Secrets of Silicon Valley review – are we sleepwalking towards a technological apocalypse?
Are the idealists 'good guys' who are challenging the old order or are they really tax-minimising corporations that threaten our future?
Antonio Garcia Martinez has seen the future and it is terrifying. Which is why he is going to set up home ("this is the drone room right here") on a small island north of Seattle and live out the ravages of post-America, self-sufficiently, with a composting toilet and an AR-15 semi-automatic rifle. He is nervy and fast-talking, like a survivor who has seen unimaginably horrific things.
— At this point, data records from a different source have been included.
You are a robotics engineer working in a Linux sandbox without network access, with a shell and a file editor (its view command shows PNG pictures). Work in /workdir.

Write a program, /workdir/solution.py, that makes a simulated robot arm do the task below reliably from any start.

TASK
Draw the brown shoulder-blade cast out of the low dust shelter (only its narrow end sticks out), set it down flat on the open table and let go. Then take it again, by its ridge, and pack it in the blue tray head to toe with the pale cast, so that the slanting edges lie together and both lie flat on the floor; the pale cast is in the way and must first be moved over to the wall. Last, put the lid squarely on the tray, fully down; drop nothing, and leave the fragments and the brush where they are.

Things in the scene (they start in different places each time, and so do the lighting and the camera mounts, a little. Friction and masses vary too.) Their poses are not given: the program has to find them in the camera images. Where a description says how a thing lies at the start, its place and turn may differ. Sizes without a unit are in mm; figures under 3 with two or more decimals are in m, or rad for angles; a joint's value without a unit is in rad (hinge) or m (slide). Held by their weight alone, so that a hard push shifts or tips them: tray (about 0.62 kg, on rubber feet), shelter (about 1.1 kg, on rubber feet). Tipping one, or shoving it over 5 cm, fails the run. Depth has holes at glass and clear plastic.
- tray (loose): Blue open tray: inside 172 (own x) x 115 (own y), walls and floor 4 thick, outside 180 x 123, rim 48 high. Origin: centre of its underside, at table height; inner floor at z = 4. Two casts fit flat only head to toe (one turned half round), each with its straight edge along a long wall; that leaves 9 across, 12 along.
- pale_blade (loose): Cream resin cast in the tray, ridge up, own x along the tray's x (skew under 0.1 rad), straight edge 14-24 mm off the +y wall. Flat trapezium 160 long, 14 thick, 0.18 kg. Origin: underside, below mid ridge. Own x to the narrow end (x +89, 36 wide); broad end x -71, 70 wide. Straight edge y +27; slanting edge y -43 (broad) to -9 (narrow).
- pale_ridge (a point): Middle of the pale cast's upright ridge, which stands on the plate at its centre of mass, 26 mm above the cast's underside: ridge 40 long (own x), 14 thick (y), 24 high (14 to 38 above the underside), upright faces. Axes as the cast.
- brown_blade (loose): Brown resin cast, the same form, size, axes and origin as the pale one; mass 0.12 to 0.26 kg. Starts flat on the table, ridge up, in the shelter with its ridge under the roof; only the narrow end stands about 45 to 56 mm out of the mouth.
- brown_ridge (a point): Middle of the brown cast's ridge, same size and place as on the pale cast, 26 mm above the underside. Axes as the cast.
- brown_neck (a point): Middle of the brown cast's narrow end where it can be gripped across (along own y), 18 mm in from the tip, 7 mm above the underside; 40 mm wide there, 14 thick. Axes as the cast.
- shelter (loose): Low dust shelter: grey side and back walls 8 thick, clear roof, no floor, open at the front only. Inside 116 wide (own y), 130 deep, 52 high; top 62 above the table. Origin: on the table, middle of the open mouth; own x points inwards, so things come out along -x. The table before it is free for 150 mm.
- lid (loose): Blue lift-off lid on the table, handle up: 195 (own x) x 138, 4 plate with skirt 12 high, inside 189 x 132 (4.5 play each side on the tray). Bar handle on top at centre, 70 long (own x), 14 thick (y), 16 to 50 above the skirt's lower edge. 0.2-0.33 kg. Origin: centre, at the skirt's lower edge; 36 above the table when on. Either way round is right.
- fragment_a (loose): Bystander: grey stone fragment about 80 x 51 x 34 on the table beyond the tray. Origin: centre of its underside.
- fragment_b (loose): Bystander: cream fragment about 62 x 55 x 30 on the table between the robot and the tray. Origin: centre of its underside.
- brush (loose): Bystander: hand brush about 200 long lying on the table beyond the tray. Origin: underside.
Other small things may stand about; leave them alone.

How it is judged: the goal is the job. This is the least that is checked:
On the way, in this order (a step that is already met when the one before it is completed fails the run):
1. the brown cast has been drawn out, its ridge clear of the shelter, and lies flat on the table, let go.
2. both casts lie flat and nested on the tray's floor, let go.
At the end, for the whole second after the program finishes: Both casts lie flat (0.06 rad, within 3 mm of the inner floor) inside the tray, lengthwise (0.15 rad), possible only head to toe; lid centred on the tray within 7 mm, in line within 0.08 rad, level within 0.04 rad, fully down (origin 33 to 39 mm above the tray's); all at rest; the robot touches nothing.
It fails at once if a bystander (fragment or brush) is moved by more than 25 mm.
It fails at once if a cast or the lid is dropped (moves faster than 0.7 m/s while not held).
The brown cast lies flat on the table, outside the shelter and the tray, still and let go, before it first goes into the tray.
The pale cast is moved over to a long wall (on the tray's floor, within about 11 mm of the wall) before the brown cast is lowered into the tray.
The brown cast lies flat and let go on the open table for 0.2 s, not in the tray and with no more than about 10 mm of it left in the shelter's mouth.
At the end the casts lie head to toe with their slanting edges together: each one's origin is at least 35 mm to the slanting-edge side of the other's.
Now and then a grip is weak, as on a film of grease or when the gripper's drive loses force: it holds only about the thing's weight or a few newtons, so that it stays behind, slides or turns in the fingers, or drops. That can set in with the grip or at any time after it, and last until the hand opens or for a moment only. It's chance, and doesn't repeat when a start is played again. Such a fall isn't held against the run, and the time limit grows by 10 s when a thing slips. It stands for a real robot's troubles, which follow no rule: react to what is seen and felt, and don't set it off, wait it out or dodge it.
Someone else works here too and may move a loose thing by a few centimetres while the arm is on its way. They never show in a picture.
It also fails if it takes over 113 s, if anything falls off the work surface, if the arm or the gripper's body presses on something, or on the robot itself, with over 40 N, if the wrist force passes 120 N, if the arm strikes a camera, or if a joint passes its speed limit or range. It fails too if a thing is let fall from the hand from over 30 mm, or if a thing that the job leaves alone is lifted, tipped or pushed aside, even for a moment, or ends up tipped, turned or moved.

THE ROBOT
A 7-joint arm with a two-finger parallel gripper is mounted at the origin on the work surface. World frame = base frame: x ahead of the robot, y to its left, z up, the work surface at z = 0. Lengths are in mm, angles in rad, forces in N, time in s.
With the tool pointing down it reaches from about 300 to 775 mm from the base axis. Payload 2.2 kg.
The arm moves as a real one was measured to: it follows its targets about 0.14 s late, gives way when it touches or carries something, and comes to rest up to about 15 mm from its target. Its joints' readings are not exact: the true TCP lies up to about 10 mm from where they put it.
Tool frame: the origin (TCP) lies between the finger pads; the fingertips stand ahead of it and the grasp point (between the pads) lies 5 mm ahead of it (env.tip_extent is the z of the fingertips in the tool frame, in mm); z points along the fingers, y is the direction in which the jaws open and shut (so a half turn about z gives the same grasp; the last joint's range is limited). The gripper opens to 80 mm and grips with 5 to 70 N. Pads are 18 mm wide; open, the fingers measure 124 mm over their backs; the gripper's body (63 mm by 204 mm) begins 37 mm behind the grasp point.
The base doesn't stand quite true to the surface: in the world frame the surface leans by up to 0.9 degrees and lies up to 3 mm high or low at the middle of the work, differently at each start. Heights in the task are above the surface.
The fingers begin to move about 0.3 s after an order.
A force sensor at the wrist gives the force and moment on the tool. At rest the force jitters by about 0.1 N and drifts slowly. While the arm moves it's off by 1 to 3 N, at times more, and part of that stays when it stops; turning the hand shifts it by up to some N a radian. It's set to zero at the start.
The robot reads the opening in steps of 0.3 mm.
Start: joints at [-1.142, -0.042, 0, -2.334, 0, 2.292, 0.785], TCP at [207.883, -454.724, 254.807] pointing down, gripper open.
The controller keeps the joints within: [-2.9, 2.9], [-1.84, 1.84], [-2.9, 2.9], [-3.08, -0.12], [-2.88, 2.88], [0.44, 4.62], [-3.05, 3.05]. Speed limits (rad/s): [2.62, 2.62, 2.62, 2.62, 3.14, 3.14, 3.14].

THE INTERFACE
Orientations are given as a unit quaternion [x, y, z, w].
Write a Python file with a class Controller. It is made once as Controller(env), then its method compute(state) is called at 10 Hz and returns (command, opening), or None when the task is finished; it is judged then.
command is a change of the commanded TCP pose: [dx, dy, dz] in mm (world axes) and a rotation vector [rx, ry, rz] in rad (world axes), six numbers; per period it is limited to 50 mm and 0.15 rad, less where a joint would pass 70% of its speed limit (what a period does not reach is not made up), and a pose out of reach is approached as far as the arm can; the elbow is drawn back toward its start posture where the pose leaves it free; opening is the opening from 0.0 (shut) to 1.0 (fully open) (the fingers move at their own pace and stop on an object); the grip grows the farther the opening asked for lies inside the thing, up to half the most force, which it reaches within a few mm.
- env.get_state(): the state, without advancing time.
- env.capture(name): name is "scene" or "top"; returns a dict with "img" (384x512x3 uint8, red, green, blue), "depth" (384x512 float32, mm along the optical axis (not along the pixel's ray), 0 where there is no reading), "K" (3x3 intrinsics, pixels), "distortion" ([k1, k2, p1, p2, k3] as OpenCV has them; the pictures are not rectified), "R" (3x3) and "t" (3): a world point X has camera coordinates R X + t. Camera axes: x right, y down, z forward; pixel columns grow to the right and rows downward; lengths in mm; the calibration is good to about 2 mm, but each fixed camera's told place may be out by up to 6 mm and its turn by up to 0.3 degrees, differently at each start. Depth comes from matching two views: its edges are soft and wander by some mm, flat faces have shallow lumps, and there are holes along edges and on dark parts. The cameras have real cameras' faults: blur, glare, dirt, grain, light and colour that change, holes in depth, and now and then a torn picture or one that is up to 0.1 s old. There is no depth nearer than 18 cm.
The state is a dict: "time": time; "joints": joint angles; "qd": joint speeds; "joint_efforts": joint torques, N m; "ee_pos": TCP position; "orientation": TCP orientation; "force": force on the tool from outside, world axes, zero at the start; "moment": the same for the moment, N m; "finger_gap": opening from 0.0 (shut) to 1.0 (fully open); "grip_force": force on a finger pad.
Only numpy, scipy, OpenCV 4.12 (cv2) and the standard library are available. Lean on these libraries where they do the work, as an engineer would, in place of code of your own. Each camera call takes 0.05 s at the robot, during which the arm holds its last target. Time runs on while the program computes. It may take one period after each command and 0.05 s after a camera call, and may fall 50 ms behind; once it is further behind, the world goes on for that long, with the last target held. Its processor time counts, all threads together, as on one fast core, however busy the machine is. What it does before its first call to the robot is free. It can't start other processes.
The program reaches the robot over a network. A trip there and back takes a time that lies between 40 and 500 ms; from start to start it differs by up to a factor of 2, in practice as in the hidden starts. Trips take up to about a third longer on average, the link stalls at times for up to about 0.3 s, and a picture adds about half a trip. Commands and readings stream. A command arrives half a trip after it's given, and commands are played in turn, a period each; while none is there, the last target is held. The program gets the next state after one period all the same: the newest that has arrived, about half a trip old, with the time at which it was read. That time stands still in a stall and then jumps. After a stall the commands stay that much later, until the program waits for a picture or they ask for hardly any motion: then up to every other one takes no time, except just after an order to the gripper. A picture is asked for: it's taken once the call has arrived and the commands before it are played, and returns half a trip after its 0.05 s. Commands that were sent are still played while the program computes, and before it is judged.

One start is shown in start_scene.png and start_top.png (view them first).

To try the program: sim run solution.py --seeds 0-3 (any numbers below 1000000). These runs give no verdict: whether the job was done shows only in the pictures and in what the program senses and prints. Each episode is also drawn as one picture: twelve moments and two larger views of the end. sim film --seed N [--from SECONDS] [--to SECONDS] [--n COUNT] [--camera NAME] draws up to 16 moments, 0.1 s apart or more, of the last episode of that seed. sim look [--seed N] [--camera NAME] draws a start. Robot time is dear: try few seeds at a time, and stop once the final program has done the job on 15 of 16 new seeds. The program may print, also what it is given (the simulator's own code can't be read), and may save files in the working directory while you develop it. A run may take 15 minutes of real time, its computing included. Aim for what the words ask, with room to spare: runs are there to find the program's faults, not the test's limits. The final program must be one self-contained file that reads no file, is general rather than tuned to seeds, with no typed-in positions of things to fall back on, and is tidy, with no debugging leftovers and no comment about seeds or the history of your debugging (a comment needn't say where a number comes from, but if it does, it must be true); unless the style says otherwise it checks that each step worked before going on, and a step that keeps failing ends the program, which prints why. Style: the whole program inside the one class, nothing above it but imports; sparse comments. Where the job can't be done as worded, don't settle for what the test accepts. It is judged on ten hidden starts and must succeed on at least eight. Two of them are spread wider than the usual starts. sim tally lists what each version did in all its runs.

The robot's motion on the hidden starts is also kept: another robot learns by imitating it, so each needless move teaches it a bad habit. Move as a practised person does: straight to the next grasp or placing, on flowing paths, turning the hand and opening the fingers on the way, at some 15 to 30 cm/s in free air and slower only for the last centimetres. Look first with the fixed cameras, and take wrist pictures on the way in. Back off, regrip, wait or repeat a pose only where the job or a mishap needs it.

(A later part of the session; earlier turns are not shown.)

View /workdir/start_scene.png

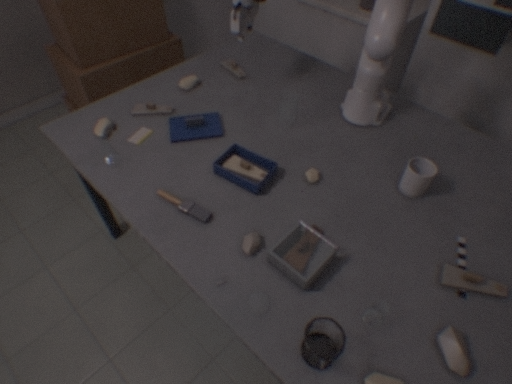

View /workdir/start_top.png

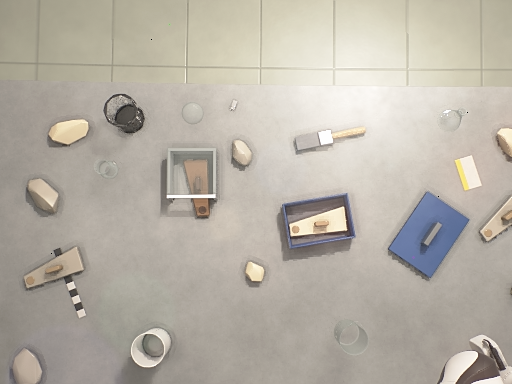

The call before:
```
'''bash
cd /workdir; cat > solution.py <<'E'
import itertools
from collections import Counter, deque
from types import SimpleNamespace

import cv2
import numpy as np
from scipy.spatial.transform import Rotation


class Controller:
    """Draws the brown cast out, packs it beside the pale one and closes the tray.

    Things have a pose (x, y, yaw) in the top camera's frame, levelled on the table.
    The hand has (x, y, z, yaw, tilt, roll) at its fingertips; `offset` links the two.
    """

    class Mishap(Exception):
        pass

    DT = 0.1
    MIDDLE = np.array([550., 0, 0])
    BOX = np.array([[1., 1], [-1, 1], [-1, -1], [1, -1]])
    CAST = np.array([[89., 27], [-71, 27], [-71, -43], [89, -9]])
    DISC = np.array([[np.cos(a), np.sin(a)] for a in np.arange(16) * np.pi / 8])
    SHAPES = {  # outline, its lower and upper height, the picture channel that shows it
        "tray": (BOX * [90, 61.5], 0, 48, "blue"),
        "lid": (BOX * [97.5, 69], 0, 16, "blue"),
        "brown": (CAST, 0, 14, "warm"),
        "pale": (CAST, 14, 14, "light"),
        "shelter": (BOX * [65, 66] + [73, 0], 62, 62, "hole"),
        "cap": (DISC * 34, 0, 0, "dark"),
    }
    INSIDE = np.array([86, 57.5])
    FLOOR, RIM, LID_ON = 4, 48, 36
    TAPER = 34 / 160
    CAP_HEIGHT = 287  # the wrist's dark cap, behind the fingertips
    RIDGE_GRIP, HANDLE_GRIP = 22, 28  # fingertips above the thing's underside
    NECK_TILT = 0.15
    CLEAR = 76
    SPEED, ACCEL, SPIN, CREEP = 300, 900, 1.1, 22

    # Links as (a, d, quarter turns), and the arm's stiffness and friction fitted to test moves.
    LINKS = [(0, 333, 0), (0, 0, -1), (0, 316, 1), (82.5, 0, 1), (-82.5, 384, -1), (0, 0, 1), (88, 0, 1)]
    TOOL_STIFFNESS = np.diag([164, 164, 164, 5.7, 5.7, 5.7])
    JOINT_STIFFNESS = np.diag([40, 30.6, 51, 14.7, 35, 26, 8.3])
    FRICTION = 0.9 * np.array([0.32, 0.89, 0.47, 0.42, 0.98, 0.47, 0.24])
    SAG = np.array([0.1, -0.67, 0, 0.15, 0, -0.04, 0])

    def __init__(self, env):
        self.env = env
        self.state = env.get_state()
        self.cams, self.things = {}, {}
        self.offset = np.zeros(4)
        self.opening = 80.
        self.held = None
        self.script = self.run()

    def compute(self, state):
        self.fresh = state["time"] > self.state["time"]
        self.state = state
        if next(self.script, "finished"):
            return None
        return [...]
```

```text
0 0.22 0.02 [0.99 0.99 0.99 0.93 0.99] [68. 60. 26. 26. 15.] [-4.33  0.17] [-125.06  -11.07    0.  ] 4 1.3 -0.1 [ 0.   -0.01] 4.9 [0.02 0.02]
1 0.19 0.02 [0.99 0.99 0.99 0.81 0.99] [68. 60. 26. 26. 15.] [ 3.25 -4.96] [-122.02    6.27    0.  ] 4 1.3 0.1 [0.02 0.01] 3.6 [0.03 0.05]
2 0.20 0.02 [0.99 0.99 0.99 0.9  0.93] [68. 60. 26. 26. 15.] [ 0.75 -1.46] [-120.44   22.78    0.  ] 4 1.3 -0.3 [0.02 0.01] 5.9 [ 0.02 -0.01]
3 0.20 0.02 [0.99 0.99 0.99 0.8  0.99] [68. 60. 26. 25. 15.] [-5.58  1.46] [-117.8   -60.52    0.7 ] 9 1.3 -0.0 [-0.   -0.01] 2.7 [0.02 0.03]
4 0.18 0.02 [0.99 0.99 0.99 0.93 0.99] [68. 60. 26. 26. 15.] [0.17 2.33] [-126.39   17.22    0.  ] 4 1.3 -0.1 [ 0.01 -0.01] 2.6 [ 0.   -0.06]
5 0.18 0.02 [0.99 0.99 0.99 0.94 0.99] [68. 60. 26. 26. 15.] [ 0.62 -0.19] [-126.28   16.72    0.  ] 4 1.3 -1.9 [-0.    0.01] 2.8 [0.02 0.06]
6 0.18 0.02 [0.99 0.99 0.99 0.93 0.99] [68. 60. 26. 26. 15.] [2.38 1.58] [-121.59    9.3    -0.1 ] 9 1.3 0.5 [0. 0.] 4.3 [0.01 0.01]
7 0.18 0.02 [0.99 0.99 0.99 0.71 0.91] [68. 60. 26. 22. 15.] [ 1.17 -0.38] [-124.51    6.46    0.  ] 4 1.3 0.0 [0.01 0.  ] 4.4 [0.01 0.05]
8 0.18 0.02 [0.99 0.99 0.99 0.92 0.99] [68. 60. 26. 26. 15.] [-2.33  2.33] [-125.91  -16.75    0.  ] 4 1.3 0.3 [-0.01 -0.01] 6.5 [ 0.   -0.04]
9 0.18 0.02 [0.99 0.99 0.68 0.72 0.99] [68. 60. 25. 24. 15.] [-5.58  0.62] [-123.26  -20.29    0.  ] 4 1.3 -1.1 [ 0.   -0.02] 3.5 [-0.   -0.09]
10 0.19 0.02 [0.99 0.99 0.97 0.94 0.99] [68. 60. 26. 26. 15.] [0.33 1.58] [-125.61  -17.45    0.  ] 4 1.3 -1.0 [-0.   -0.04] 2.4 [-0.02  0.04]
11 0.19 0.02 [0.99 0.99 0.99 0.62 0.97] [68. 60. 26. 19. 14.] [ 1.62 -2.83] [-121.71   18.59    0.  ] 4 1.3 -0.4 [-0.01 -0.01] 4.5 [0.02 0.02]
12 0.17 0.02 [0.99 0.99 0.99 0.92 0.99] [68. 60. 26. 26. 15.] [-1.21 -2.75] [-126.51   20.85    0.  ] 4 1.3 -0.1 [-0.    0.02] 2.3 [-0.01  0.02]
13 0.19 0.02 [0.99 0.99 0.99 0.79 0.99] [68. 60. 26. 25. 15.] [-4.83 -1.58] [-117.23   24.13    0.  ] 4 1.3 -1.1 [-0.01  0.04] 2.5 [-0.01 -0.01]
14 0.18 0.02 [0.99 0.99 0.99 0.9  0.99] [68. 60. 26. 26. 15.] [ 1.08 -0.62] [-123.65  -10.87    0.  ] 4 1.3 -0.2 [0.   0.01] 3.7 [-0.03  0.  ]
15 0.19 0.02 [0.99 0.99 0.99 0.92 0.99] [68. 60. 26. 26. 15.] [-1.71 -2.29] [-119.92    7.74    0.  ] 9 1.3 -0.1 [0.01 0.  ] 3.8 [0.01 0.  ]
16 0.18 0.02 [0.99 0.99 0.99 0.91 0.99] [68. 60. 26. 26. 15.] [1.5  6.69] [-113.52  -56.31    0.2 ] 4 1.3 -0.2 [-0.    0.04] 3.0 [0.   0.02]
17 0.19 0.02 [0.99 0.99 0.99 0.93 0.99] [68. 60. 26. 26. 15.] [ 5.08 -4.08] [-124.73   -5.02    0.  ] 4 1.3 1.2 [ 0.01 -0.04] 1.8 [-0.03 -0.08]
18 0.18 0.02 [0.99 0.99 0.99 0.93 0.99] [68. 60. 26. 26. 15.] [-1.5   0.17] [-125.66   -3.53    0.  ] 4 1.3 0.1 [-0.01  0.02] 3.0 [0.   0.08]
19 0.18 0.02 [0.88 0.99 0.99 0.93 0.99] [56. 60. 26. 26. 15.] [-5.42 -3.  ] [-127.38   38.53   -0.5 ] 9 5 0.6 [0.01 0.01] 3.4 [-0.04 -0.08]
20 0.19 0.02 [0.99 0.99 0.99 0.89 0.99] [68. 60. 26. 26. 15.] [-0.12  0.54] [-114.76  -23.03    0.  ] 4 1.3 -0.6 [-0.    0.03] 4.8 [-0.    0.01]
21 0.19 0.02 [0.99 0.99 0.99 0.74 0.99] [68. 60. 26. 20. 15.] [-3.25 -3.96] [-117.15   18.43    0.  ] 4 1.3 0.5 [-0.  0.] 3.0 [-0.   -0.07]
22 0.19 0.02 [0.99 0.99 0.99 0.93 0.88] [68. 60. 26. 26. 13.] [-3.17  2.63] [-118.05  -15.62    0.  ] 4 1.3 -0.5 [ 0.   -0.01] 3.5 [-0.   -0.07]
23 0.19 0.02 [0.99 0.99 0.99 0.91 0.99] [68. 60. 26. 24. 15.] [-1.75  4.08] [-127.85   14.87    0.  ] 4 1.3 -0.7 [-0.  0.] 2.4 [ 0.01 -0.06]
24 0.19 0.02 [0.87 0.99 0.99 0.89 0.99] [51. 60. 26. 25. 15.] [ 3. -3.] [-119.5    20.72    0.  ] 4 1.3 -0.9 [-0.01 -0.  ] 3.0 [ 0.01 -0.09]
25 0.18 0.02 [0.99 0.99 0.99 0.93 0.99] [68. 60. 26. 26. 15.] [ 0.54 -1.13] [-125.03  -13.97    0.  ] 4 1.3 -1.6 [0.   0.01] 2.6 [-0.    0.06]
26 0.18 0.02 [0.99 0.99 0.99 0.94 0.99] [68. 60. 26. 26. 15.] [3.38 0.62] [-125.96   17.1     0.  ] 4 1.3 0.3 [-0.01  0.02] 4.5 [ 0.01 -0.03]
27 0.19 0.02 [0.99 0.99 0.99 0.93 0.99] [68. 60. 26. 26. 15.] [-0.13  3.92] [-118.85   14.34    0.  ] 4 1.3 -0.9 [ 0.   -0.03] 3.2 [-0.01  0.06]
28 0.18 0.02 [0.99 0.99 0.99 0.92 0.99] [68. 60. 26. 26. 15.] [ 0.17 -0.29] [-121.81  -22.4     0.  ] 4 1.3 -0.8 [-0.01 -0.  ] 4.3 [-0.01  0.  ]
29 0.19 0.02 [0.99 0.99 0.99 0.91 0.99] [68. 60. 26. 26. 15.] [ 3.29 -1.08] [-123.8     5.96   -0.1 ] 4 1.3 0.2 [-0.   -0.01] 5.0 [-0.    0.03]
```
And he has - he was once a product manager at Facebook. There is going to be a "violent revolt", he says. The tech overlords, he mentions in passing, are all building their own survivalist camps. The rest of us, the "normals", are sleepwalking towards the apocalypse, posting Instagram pictures from our most recent Airbnb stay from the back of a self-driving Uber. The first of two episodes of Secrets of Silicon Valley (BBC2, Sunday) was a sobering look at how tech is going to change society quickly and dramatically.
The Industrial Revolution was nothing compared to what is coming, says one tech genius, Jeremy Howard, whose artificial intelligence (AI) software will probably replace doctors any day. He arrives on screen on a one-wheeled skateboard - why have four wheels if you can have one? It seems a neat symbol of how redundant most of us will become.